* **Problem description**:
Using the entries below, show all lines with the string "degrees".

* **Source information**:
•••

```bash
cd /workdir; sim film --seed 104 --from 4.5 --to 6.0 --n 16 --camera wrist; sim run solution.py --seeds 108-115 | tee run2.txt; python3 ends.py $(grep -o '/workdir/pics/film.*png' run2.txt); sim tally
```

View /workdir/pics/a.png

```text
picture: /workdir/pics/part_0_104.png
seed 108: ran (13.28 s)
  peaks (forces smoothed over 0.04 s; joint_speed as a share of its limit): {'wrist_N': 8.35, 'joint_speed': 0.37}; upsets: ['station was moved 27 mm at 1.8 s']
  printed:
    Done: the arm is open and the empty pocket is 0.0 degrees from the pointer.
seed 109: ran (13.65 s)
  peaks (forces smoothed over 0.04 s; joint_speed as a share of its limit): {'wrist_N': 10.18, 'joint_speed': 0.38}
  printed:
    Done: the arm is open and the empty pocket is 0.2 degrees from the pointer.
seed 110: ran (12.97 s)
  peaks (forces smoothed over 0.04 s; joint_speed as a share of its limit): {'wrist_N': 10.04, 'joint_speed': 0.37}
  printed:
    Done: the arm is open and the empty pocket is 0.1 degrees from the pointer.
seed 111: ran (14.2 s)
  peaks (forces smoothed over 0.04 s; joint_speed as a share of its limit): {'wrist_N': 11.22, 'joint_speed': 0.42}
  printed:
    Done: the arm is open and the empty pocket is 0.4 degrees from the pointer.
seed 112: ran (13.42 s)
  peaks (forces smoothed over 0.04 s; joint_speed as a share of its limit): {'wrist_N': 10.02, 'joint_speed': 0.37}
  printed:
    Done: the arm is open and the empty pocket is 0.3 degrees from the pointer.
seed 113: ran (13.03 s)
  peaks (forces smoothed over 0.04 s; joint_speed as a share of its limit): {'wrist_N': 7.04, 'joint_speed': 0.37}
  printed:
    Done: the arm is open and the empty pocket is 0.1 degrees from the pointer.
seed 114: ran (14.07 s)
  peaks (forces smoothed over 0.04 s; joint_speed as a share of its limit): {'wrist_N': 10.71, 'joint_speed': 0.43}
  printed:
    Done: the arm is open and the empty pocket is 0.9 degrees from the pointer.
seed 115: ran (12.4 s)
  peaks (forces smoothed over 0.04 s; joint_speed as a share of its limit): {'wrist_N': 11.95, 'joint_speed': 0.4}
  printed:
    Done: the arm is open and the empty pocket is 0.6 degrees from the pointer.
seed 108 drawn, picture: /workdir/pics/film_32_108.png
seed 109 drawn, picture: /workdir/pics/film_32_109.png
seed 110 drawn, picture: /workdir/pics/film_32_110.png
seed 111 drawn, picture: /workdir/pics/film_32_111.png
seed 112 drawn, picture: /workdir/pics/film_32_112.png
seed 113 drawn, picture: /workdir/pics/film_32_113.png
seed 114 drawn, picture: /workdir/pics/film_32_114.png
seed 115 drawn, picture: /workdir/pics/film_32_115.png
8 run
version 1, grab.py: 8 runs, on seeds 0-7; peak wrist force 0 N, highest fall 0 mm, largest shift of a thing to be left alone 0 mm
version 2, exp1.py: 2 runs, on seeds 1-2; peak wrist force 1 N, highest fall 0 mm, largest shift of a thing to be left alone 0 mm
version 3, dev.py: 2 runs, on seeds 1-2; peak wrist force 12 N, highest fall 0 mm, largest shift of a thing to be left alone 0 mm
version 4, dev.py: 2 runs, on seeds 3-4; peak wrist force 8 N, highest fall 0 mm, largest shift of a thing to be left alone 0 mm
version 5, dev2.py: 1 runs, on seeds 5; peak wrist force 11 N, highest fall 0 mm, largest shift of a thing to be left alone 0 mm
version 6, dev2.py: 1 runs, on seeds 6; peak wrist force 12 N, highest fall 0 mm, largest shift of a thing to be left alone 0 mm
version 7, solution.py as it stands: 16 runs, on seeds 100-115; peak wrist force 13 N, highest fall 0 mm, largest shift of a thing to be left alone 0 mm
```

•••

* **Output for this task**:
    Done: the arm is open and the empty pocket is 0.0 degrees from the pointer.
    Done: the arm is open and the empty pocket is 0.2 degrees from the pointer.
    Done: the arm is open and the empty pocket is 0.1 degrees from the pointer.
    Done: the arm is open and the empty pocket is 0.4 degrees from the pointer.
    Done: the arm is open and the empty pocket is 0.3 degrees from the pointer.
    Done: the arm is open and the empty pocket is 0.1 degrees from the pointer.
    Done: the arm is open and the empty pocket is 0.9 degrees from the pointer.
    Done: the arm is open and the empty pocket is 0.6 degrees from the pointer.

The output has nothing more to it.